The case that the AAUP entered is one in which a federal judge in February was explicit in finding that Garcetti removed protections for much faculty speech. “[S]ince Garcetti, courts have routinely held that even the speech of faculty members of public universities is not protected when made pursuant to their professional duties,” said the ruling.
It’s bad news, but more or less inevitable, given that university campuses have been, since the 1980’s, the least free sector of society.
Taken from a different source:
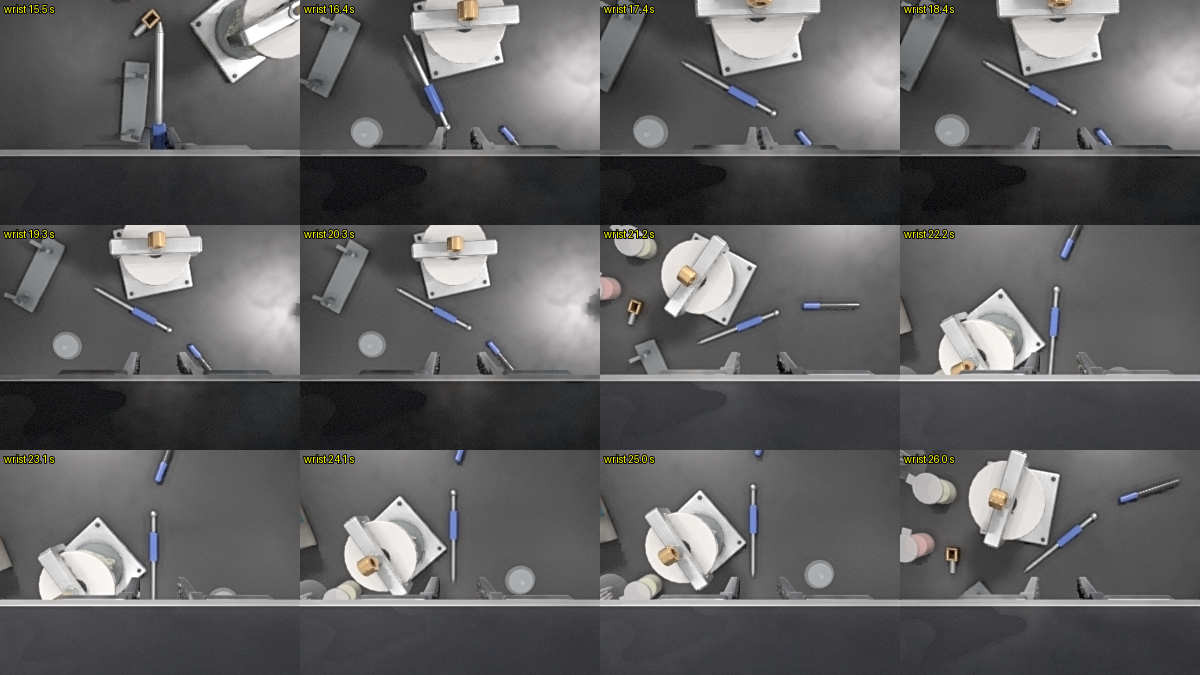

This prof case was bad enough:
Capeheart sued the university, charging that it retaliated against her by refusing to let her serve as department chair — despite being elected to the post by her colleagues — because of her activism on campus.
(So the profs don’t know who their chair should be?)
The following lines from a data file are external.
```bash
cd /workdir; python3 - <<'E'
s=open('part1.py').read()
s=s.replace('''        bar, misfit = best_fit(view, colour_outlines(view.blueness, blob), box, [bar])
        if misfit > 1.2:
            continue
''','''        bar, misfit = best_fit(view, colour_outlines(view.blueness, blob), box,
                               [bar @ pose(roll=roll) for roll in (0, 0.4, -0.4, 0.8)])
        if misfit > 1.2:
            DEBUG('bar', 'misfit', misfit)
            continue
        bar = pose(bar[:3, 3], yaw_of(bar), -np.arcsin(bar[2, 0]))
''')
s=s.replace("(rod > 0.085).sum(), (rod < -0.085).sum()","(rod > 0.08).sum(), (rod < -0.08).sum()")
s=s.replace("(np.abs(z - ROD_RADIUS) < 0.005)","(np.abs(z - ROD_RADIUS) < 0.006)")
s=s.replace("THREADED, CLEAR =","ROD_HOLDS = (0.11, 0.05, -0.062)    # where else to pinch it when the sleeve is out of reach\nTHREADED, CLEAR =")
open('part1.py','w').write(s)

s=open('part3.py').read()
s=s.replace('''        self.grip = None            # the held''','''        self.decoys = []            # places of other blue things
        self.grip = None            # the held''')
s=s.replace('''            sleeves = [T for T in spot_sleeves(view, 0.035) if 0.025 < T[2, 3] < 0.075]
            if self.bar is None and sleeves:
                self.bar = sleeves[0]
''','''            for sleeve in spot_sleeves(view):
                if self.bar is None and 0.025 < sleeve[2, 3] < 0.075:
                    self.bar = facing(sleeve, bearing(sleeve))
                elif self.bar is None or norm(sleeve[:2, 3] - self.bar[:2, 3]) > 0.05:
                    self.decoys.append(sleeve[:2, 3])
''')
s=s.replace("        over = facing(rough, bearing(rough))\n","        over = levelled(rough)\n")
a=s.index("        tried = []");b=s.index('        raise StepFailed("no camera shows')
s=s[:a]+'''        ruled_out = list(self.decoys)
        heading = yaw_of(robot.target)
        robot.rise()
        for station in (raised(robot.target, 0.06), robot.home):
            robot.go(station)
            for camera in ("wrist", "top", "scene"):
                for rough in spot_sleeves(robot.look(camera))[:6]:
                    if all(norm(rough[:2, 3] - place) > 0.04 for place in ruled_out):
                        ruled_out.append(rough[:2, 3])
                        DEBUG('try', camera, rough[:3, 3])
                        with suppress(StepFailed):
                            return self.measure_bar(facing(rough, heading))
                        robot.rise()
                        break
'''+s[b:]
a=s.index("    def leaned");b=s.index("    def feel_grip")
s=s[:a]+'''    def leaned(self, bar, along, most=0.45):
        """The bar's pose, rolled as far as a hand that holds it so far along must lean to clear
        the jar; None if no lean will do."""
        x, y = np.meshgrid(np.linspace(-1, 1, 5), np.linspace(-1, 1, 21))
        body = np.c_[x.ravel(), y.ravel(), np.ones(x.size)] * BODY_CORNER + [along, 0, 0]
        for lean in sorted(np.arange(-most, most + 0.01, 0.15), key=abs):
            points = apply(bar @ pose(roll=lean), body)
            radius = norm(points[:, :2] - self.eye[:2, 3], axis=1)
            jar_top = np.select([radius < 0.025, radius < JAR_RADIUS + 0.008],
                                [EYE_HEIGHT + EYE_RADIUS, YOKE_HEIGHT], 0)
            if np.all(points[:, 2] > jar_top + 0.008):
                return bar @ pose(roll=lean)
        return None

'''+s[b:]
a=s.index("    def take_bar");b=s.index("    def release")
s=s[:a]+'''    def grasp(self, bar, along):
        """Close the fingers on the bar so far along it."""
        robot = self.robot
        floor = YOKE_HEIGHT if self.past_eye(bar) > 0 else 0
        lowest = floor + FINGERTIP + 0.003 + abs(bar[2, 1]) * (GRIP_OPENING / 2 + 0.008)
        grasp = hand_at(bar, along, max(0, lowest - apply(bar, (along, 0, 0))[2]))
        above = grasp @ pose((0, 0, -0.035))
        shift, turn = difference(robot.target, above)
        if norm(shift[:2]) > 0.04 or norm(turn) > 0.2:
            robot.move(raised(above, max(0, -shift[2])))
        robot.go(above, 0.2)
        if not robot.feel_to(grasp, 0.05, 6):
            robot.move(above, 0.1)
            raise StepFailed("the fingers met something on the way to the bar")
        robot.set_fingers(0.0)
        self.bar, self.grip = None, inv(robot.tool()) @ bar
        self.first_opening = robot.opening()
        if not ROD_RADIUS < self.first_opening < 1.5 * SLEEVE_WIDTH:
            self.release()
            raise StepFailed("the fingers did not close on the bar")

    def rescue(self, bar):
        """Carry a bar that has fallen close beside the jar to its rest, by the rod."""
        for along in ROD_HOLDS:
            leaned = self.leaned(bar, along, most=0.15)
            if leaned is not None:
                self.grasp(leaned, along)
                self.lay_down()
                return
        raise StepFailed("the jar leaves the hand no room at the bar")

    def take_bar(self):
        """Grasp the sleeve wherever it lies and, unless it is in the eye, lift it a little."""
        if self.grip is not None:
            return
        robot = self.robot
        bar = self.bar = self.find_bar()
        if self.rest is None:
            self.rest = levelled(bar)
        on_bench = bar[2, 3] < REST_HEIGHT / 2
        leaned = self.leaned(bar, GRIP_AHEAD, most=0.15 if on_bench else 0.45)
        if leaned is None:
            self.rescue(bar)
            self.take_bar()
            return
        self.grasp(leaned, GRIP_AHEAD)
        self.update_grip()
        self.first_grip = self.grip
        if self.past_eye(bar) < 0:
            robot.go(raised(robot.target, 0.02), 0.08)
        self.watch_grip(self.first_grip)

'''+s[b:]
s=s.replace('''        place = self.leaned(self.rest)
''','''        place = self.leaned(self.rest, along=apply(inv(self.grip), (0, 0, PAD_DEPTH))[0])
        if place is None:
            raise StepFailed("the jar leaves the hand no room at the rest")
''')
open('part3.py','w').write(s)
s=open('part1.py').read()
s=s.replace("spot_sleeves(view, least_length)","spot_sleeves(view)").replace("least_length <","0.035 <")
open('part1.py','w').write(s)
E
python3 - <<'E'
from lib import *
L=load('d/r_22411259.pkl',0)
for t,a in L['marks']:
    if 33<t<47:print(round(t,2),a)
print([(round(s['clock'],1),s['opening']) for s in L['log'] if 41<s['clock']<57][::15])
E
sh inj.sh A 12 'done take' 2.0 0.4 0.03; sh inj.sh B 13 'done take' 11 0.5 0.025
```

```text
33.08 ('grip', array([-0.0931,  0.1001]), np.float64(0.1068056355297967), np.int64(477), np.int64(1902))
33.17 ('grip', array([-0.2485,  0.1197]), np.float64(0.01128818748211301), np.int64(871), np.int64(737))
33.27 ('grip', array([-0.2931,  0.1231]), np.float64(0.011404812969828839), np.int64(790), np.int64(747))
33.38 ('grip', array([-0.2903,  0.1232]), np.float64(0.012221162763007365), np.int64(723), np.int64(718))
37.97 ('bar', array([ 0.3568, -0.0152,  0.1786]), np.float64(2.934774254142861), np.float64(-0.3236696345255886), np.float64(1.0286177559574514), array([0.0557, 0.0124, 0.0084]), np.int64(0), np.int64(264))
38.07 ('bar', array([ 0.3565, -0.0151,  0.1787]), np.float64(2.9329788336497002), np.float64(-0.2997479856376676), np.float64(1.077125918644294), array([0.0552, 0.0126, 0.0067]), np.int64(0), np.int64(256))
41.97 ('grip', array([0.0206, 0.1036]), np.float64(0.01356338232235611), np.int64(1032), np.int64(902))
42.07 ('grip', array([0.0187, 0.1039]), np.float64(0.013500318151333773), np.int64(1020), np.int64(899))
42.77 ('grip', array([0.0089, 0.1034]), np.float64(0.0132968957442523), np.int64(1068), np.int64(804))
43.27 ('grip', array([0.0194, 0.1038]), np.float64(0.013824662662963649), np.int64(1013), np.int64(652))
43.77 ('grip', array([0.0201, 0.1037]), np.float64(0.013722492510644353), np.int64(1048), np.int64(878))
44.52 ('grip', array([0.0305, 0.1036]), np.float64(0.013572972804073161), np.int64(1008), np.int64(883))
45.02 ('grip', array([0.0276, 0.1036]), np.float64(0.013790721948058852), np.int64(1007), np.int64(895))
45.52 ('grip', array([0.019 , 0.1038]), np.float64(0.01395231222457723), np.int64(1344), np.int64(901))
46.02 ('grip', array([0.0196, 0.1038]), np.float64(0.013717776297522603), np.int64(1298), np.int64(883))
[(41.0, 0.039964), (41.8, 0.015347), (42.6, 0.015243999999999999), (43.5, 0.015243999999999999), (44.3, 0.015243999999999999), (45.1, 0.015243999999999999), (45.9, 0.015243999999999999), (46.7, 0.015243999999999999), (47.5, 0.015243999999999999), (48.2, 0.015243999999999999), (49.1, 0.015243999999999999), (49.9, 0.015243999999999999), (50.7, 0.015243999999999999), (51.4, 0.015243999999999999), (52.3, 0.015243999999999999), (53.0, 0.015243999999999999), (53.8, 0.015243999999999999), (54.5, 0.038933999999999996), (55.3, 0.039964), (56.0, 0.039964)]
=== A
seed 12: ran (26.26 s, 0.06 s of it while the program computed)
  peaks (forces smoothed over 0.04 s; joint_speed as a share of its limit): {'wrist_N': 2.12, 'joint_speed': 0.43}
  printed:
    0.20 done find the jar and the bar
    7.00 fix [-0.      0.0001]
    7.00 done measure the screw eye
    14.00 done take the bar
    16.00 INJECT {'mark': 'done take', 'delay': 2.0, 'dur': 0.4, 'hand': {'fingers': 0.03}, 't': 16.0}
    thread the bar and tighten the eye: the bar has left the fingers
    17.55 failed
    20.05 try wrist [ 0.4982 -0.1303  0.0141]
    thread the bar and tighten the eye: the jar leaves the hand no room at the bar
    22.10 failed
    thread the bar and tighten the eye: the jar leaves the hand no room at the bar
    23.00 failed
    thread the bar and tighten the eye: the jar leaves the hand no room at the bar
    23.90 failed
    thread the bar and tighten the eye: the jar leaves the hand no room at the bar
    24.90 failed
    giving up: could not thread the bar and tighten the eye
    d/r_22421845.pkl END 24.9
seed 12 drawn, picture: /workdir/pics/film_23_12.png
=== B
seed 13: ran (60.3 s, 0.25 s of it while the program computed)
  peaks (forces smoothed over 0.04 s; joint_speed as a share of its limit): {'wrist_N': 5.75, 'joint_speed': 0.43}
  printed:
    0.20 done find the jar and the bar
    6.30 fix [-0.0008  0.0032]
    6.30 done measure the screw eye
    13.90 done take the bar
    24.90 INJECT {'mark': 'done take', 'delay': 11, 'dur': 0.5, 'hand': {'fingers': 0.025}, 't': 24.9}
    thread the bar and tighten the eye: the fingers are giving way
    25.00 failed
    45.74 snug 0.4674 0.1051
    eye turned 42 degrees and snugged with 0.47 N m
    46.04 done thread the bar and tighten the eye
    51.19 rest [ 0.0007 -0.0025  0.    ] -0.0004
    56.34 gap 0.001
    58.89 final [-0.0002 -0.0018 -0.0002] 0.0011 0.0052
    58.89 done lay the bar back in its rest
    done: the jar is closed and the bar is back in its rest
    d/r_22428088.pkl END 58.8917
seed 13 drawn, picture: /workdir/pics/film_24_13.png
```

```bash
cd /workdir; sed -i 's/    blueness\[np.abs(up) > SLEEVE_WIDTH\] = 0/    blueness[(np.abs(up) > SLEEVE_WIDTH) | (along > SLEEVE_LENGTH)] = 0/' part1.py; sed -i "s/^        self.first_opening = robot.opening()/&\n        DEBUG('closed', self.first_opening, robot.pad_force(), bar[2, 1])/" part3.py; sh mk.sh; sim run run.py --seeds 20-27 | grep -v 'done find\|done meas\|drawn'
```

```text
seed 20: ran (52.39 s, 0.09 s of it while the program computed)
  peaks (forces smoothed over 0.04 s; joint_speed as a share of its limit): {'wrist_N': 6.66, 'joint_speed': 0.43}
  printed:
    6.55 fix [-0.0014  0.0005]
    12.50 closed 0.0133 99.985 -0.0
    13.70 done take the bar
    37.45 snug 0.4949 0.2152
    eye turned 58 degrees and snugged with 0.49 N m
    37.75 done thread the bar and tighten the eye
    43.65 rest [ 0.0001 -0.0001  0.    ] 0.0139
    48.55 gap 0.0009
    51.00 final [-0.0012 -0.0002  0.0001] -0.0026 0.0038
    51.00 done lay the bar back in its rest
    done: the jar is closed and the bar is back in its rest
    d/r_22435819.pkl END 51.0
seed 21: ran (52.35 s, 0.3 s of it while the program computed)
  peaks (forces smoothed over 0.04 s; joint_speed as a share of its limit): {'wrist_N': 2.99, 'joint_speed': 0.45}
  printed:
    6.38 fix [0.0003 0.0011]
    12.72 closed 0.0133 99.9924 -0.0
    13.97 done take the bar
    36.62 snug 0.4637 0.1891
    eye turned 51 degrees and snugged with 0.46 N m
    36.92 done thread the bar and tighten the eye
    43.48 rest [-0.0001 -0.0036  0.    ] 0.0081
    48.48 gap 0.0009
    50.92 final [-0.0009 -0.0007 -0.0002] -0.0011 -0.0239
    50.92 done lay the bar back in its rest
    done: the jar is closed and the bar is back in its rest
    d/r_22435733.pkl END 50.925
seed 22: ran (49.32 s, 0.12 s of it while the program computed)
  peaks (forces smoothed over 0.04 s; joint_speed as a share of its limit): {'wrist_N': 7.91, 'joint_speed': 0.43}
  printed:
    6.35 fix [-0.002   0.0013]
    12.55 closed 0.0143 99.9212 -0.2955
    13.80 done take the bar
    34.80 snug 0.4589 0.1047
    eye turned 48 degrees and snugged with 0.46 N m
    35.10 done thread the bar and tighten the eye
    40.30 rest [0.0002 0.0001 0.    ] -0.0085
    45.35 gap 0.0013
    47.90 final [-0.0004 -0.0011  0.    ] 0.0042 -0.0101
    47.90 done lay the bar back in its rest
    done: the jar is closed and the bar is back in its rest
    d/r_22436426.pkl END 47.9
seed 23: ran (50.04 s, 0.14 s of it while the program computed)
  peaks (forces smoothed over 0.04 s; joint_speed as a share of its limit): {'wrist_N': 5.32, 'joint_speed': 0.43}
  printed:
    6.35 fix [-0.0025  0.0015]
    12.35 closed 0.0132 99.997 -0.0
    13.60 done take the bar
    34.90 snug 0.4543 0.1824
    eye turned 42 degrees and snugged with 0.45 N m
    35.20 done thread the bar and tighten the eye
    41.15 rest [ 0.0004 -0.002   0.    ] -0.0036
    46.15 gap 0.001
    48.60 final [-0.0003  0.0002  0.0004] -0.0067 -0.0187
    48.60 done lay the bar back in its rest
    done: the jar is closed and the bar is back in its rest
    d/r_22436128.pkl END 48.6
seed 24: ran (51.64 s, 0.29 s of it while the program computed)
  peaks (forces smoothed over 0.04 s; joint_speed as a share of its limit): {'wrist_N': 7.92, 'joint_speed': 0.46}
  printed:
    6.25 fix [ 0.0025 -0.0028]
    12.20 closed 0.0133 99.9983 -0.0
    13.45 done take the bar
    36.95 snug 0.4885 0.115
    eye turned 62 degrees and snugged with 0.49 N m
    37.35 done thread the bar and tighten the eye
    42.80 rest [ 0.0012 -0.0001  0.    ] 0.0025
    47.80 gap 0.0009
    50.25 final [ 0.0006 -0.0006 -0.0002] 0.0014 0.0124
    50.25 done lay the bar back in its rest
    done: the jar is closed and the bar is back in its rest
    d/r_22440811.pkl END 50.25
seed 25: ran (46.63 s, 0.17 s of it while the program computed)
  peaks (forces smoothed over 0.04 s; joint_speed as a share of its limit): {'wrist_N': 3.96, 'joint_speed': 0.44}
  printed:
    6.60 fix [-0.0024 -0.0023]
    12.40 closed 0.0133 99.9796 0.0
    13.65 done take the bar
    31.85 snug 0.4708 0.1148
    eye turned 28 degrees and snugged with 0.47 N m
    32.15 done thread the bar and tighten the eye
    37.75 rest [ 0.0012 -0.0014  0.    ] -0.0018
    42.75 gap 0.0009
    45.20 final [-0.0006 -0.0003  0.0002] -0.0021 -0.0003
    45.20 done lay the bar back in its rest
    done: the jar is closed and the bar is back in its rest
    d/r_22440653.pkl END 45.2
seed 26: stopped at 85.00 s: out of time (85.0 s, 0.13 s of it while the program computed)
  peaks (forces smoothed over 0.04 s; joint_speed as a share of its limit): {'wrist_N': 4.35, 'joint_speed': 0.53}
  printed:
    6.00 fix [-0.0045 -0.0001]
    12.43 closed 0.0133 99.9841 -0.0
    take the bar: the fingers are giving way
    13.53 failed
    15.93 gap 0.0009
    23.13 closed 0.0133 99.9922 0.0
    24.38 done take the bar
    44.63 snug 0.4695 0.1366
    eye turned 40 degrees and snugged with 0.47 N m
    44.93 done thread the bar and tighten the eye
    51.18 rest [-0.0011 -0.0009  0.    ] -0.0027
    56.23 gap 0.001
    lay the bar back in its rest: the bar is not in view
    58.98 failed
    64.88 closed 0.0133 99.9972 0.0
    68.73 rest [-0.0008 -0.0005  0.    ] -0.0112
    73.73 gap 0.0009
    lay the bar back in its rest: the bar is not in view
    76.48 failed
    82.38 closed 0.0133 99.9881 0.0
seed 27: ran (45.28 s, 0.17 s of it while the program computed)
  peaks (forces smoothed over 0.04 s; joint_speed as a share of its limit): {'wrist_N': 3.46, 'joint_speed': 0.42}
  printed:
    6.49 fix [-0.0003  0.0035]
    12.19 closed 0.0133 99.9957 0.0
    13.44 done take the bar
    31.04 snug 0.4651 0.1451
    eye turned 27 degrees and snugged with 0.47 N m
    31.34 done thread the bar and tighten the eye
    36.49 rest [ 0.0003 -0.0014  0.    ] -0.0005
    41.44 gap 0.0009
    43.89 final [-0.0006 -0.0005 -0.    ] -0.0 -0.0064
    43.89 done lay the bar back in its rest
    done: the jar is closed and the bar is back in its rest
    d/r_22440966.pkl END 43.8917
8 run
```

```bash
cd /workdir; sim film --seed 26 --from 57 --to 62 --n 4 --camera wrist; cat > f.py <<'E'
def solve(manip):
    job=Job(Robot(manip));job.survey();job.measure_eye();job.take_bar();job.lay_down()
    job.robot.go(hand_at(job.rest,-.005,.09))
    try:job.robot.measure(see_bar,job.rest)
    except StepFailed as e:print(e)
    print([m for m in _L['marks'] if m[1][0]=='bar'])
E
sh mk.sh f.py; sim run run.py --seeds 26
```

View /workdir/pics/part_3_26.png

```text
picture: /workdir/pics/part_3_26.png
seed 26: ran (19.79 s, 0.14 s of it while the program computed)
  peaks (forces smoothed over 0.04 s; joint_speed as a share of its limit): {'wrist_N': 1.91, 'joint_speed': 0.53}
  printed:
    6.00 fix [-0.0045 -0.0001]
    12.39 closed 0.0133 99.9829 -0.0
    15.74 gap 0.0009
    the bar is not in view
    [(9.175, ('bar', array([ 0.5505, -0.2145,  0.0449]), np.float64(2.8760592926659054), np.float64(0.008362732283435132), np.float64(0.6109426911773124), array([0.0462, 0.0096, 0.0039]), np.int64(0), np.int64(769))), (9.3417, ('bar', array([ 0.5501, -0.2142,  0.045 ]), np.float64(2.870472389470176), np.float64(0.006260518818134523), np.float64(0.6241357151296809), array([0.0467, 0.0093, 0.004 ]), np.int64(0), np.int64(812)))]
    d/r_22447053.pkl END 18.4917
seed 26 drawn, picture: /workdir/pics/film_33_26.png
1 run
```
Gets worse: In The Wall Street Journal (August 20, 2011), Peter Berkowitz notes that now, under government pressure, “universities abandon any pretense of due process in sexual assault cases.”:
Most egregiously, OCR requires universities to render judgment using “a preponderance of the evidence” standard. This means that in a rape case, a campus disciplinary board of faculty, administrators and perhaps students serves as both judge and jury. Few if any of these judges are likely to have professional competence in fact-gathering, evidence analysis or judicial procedure. Yet to deliver a verdict of guilty, they need only believe that the accused is more likely than not to have committed the crime.
This is the lowest standard. It is much less demanding than “beyond a reasonable doubt,” which is used in the criminal justice system, and the intermediate standard of “clear and convincing proof.” Yale, Stanford and many other universities have rushed to comply with OCR’s directives.
Just wait till they adopt neurolaw, and the “evidence” will then be that the accused has the sort of brain associated with people previously convicted. Once we get into materialism, it all pretty much follows, with only brief pauses before the next descent.
And yes, students have it far worse than profs, as Foundation for Individual Rights in Education (FIRE) can testify. Check out their regular Speech Code of the Month feature. Also, the warning to parents that college ain’t what it used to be.
Whether your own college experience was more like The Paper Chase or Animal House, you can be sure that today’s campuses are neither. Instead, your tuition and tax dollars are funding an ever-growing army of bureaucrats that police everything from free speech to dating. Administrators now outnumber faculty on our nation’s campuses, and even students’ innermost thoughts are subject to their oversight. Each year, the college experience gets closer to that of a TSA line at the airport — but one that you have to live in for four years.
And now, when it comes to free speech, the profs will have to either put up or shut up – for their entire careers.